Bars, restaurants under fire as virus spreads

Talbot County Council President Corey Pack, during a Tuesday, July 21, council meeting, discusses measures to curb the spread of COVID-19 in the county.

EASTON — As the coronavirus continues to spread across Talbot County, local health authorities have threatened to take away the food service and liquor licenses of restaurants and bars that repeatedly disobey health safety mandates.

Officials’ stern and most recent warning toward food and drink establishments — which was issued in a Wednesday, July 22, press release — came in response to a July 14 letter from Gov.
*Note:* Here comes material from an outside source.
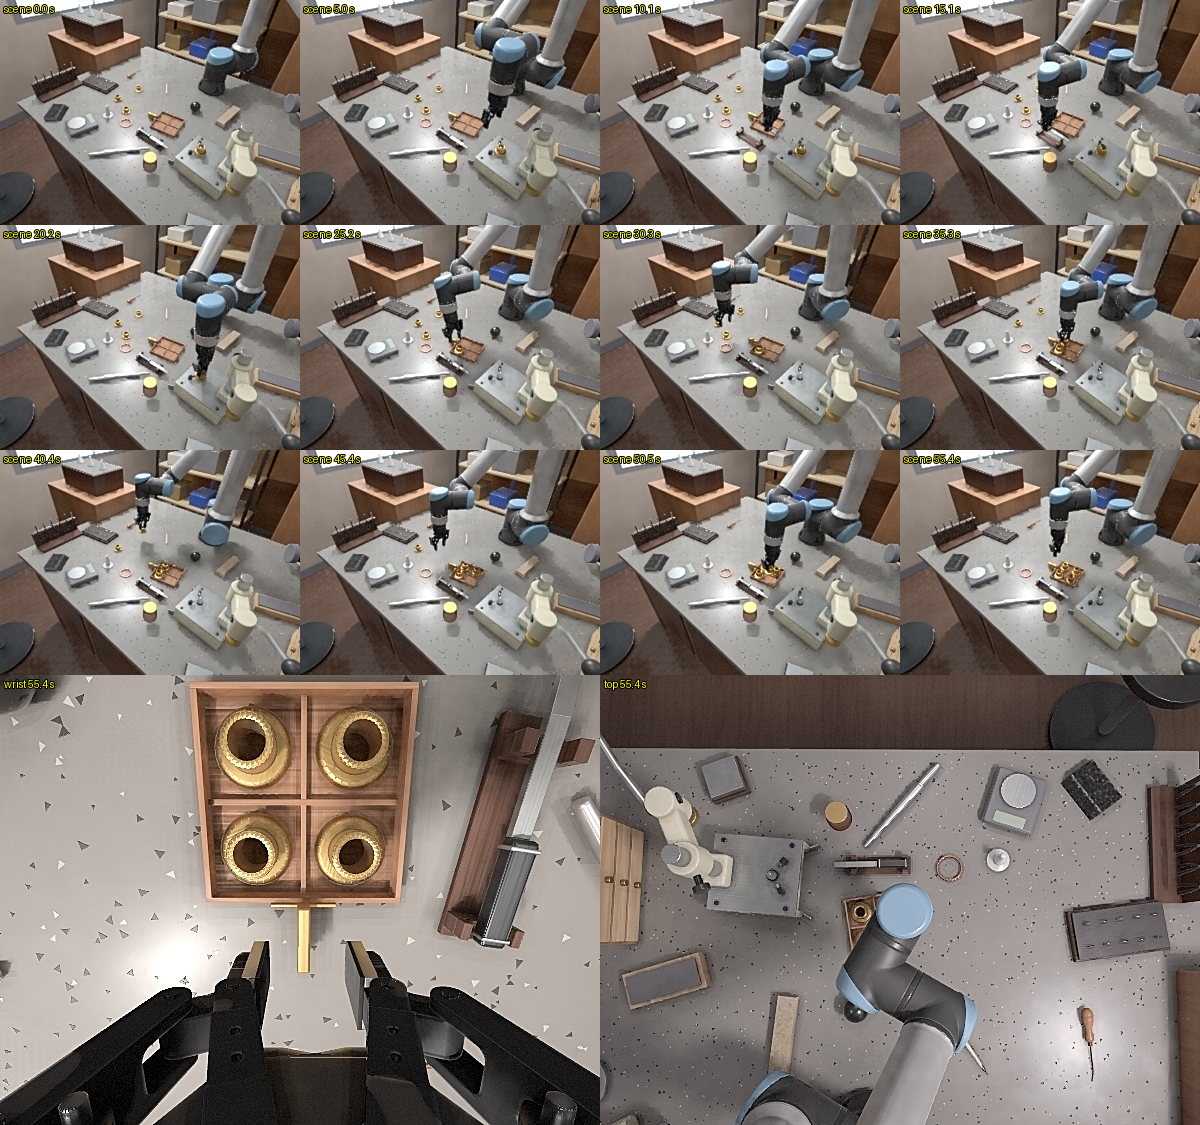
Larry Hogan in which he urged county leaders to take “aggressive” action against defiant businesses in order to stem new infections.

Hogan wrote in the letter that a “growing number of COVID-19 cases have been connected to non-compliance with public health requirements, particularly in bars and restaurants.”
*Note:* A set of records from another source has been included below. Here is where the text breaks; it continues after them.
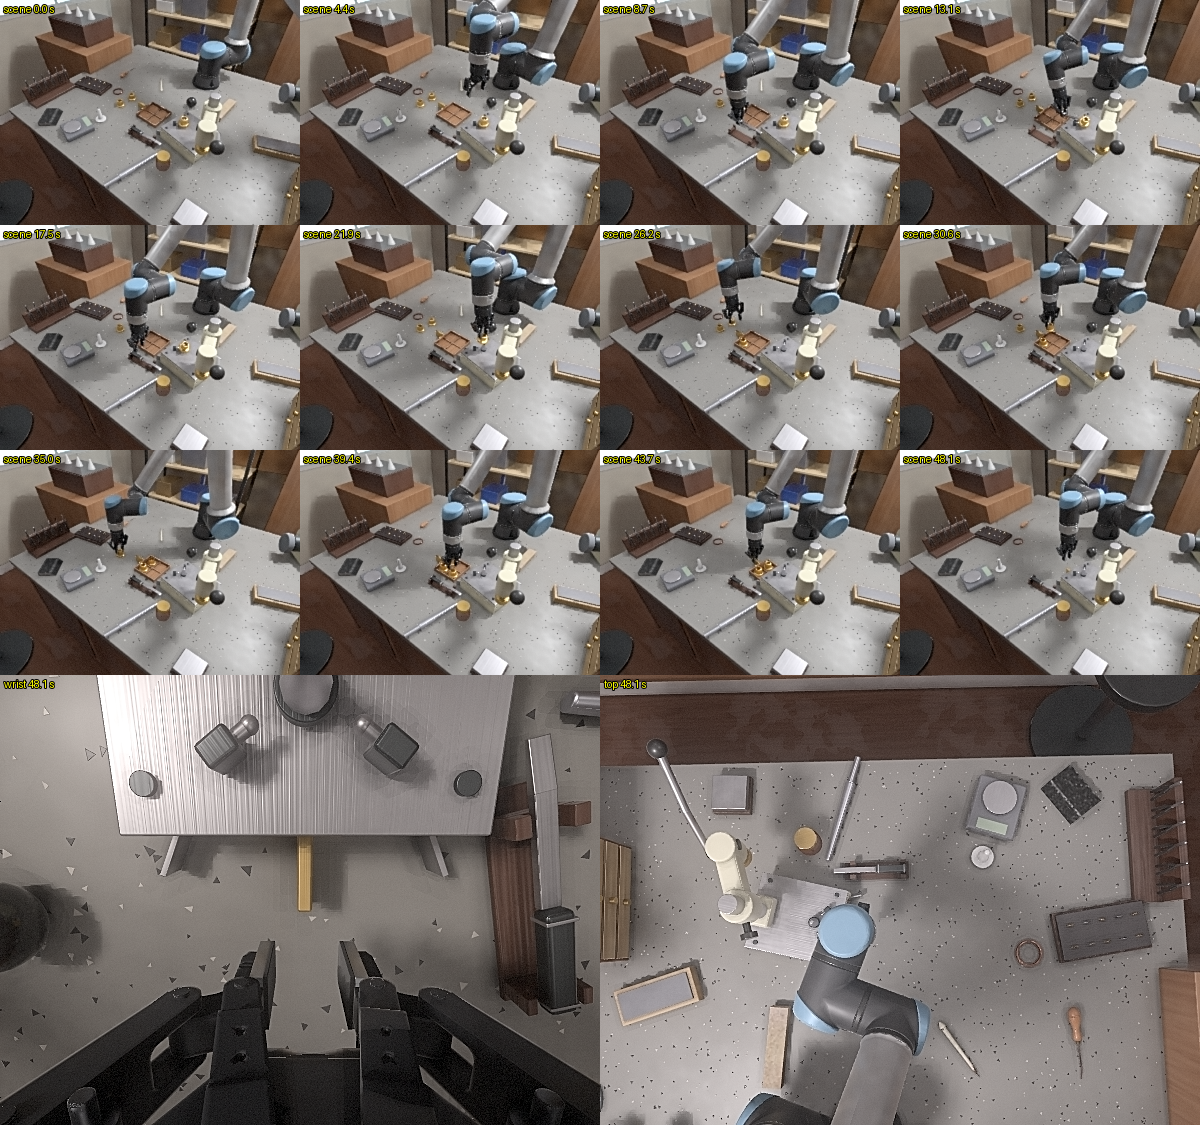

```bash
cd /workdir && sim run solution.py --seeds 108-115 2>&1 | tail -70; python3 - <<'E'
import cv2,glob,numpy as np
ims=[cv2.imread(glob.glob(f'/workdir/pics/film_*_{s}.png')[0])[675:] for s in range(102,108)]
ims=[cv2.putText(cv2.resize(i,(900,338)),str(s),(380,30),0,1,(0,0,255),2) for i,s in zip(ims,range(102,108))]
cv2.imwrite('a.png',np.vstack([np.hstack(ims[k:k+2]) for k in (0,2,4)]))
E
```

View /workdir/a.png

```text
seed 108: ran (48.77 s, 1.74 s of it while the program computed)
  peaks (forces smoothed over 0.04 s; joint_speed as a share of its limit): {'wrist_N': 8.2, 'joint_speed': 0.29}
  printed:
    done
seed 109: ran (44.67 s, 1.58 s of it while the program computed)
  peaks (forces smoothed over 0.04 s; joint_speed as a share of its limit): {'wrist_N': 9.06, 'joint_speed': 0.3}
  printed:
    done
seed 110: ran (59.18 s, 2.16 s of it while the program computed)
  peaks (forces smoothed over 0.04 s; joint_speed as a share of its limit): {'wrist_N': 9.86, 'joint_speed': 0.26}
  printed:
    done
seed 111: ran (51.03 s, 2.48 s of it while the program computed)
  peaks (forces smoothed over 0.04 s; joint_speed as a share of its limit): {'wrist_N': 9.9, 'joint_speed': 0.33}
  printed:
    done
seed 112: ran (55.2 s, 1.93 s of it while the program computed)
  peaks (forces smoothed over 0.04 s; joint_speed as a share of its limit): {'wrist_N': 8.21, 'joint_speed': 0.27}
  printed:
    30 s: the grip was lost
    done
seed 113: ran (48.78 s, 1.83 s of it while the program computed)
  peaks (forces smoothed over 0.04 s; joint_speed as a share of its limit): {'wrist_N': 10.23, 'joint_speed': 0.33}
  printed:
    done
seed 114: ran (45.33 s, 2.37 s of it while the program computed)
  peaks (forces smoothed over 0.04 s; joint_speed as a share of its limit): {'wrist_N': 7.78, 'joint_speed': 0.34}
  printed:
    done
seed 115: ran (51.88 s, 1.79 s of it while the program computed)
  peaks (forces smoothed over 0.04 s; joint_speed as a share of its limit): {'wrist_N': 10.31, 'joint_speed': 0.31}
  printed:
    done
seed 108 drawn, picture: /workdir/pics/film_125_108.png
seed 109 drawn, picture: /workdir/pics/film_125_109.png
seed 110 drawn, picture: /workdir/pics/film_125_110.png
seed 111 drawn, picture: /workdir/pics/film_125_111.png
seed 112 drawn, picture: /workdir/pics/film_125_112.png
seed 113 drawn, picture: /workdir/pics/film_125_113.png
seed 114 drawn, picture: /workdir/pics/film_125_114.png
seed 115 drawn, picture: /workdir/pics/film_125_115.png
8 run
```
The governor highlighted the following directives from his June 10 executive order addressing safe operating procedures for such businesses:

  • Bars and restaurants are open for seated service only with physical distance and capacity restrictions.
  • All staff must wear a face covering while working and interacting with customers.
  • For facilities with booths, every other booth must be closed.
  • No more than six people at a table.

Hogan said while many establishments are in compliance with the safety guidelines, some are “flagrantly ... endangering public health.” County leaders, he said, “have a responsibility to enforce these laws.”

Wadley, in a nod to the governor’s letter during a Tuesday, July 21, Talbot County Council meeting, said she’s visited some businesses in the county “four and five times” to reiterate health safety rules.
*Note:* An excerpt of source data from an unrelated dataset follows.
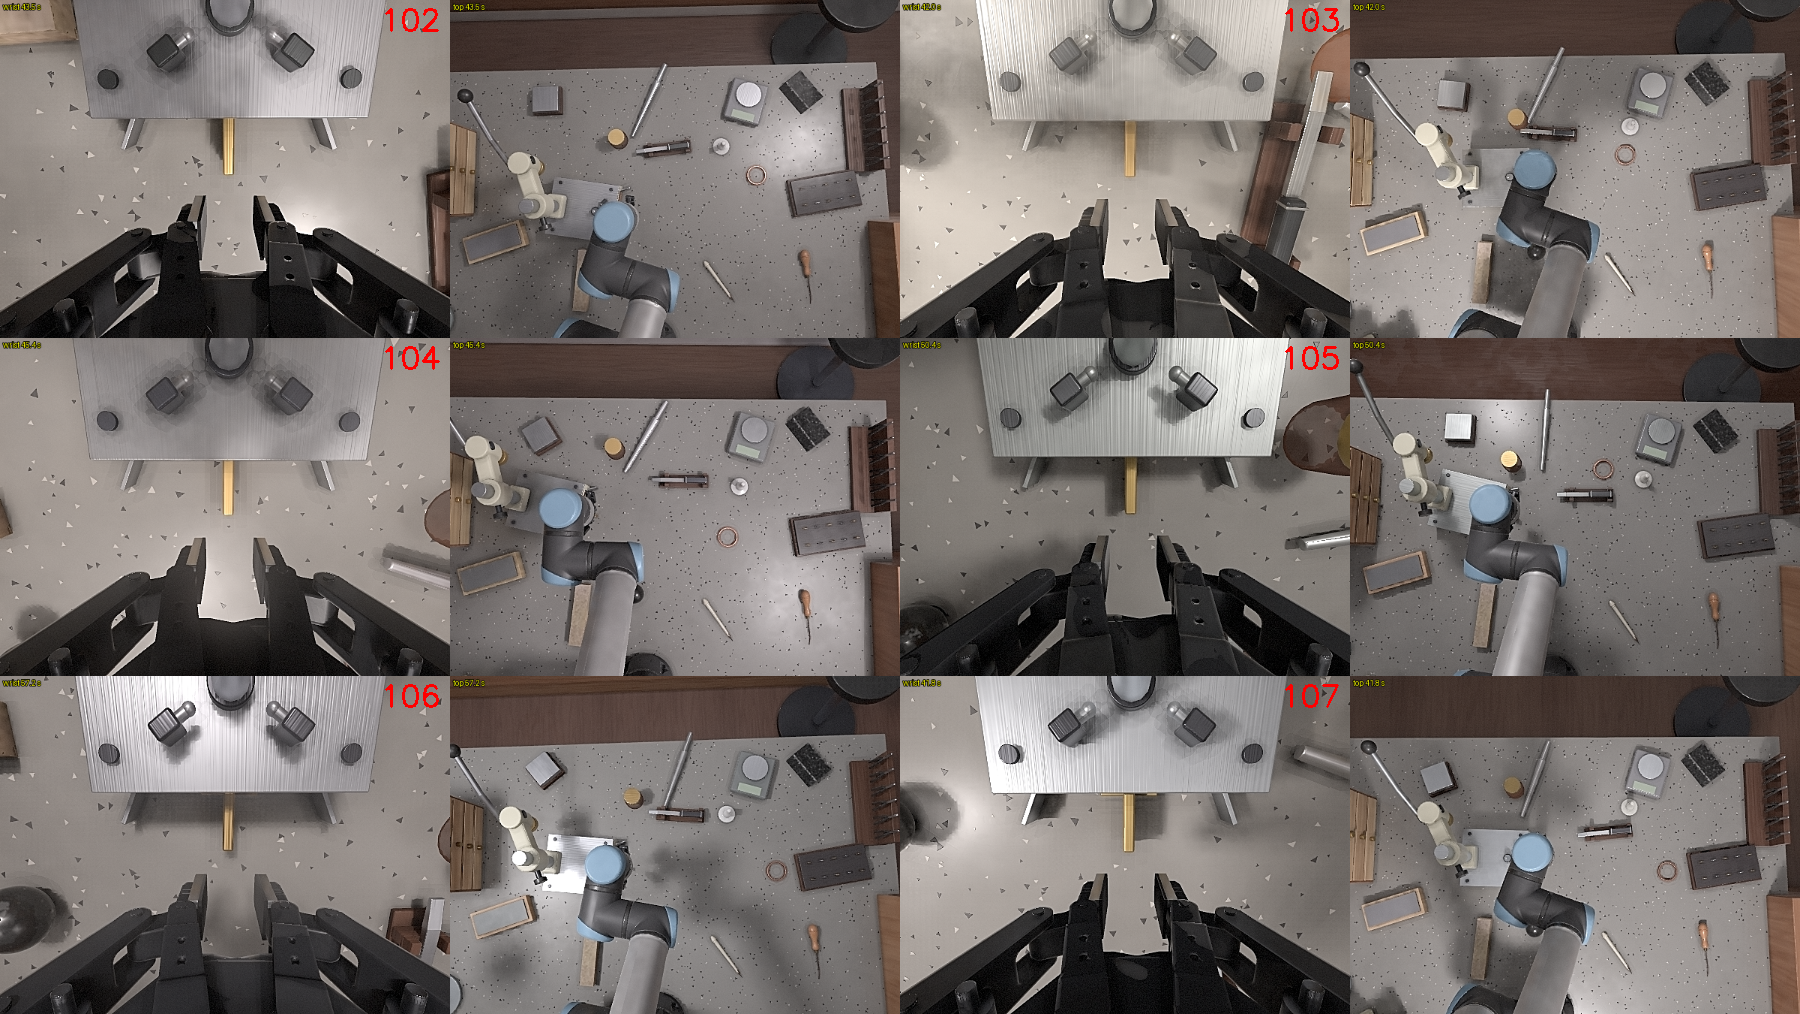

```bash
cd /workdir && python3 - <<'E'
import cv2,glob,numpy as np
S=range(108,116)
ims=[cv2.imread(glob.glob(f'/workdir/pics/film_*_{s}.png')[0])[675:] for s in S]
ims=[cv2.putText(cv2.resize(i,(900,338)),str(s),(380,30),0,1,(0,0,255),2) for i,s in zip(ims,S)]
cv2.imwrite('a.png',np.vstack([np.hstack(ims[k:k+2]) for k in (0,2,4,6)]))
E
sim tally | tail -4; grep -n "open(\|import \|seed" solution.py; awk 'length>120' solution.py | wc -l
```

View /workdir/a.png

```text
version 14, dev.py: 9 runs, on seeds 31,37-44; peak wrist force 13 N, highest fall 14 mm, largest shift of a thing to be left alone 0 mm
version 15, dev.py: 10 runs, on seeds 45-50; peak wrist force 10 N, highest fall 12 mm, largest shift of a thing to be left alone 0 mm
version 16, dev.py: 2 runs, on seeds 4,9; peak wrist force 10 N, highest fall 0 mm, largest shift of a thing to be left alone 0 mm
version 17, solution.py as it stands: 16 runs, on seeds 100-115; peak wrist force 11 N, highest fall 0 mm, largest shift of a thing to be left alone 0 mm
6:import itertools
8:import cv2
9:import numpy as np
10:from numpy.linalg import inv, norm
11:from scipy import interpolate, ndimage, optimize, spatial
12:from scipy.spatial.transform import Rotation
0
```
She said she interpreted Hogan’s recent comments as his telling county leaders, “You ain’t done your job.”

“I could argue with him on that, but it wouldn’t get us anywhere,” Wadley said.

The health officer said there are a few establishments in Talbot County that are “in your face, ‘I’m not going to do anything’” to comply with health safety protocols. She told the council they’d “be surprised” by how many times she gets complaints from residents about the “same places.”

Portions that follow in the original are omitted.